In this product tour, we show how to leverage existing model data to create segments based on protected attributes like gender and race, and define intersectional segments for in-depth fairness analysis. See how Fiddler helps you set up industry-standard metrics — like demographic parity and disparate impact — track group benefits, and monitor compliance over time. Build comprehensive dashboards to help your team stay on top of fairness requirements and detect bias in real-time, ensuring your AI models serve all users equitably.
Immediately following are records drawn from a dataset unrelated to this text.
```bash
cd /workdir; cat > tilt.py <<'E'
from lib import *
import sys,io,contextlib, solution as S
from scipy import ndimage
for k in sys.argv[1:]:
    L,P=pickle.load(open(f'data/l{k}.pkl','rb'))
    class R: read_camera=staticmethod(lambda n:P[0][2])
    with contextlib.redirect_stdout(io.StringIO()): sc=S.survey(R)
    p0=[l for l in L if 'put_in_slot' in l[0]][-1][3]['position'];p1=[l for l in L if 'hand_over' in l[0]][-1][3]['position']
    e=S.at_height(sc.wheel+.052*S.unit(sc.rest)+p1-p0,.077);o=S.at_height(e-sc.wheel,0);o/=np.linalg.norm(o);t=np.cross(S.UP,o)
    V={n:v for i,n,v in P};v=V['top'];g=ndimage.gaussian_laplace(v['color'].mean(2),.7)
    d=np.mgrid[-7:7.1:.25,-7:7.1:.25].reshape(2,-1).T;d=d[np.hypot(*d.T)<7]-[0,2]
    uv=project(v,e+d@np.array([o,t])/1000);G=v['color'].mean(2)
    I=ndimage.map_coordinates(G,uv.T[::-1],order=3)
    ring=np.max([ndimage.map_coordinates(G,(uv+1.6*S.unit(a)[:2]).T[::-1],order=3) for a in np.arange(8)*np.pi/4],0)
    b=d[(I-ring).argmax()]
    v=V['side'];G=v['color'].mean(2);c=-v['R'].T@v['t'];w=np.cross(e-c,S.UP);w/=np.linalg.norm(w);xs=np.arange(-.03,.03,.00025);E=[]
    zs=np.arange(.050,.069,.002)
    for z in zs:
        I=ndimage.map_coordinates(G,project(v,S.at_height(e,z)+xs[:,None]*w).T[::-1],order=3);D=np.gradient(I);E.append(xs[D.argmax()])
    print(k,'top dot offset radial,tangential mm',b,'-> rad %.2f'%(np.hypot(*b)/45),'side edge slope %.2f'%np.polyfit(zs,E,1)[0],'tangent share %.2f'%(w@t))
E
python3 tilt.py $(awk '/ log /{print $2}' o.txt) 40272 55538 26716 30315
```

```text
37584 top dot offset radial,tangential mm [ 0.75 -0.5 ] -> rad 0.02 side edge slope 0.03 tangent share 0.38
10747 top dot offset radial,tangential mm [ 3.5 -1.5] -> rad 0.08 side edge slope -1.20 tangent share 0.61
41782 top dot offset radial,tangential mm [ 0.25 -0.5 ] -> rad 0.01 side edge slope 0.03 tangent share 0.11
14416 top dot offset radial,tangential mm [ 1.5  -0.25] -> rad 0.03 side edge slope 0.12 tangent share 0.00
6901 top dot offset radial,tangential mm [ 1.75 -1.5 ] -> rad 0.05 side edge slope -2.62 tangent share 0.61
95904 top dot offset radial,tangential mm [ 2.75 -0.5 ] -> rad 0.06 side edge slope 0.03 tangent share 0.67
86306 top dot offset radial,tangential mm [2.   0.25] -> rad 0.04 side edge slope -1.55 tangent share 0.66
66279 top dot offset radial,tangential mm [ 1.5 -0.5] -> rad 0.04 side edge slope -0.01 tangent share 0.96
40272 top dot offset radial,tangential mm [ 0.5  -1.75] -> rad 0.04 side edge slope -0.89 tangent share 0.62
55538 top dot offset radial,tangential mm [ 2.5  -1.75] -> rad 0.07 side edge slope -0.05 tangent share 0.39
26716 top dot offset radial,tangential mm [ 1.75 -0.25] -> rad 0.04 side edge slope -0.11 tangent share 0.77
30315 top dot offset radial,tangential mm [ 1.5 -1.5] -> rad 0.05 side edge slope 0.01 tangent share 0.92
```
[00:00:00] I'm here to share with you how you can use Fiddler to track fairness and bias in your model using the Observability data you are already pushing to the Fiddler platform for tracking your model performance, drifts, etc. We do this by leveraging the existing metadata in your model to highlight what are the different outcomes for different groups like gender, race, or a combination of those as an intersectional identity.
[00:00:26] And helping your team track when your model is in compliance and being fair to users and when it's not. So your team can receive alerts or report on these issues as they happen.
[00:00:37] So, we do this, like I said, by leveraging your model's own existing data.
[00:00:43] If you bring something like a protected attribute like gender, race, geography about the user, something you have to track for their fairness already as metadata to Fiddler, that can be converted into a segment using the Fiddler platform itself.
[00:00:58] You see I have segments for race and gender here. I can even create an intersectional segment that combines the two and make that a part of my tracking as well.
[00:01:08] Further, to enhance this, we generate or define custom metrics in the Fiddler platform, which are industry standard metrics like group benefit, demographic parity, disparate impact, which can take different outcomes for users and create aggregate scores that are required in most fairness reporting frameworks.
[00:01:27] Once you have these metrics defined, these segments created, and your model data already pushed to Fiddler, what you can do is start putting these together as charts to track this over time.
[00:01:39] Here I would select one of the custom metrics that I had defined, let's say group benefit, and I'll choose a specific set of segment I want to track this on. Let's say the gender male in this case. I could easily build out more queries that would reflect the group benefit for another class in my group that is females, and I can track the difference over time to see exactly which group is either doing better or worse.
[00:02:04] And by putting charts like these together, I can create a comprehensive dashboard view for my fairness and bias tracking teams to make sure that our organization and our models are always in compliance.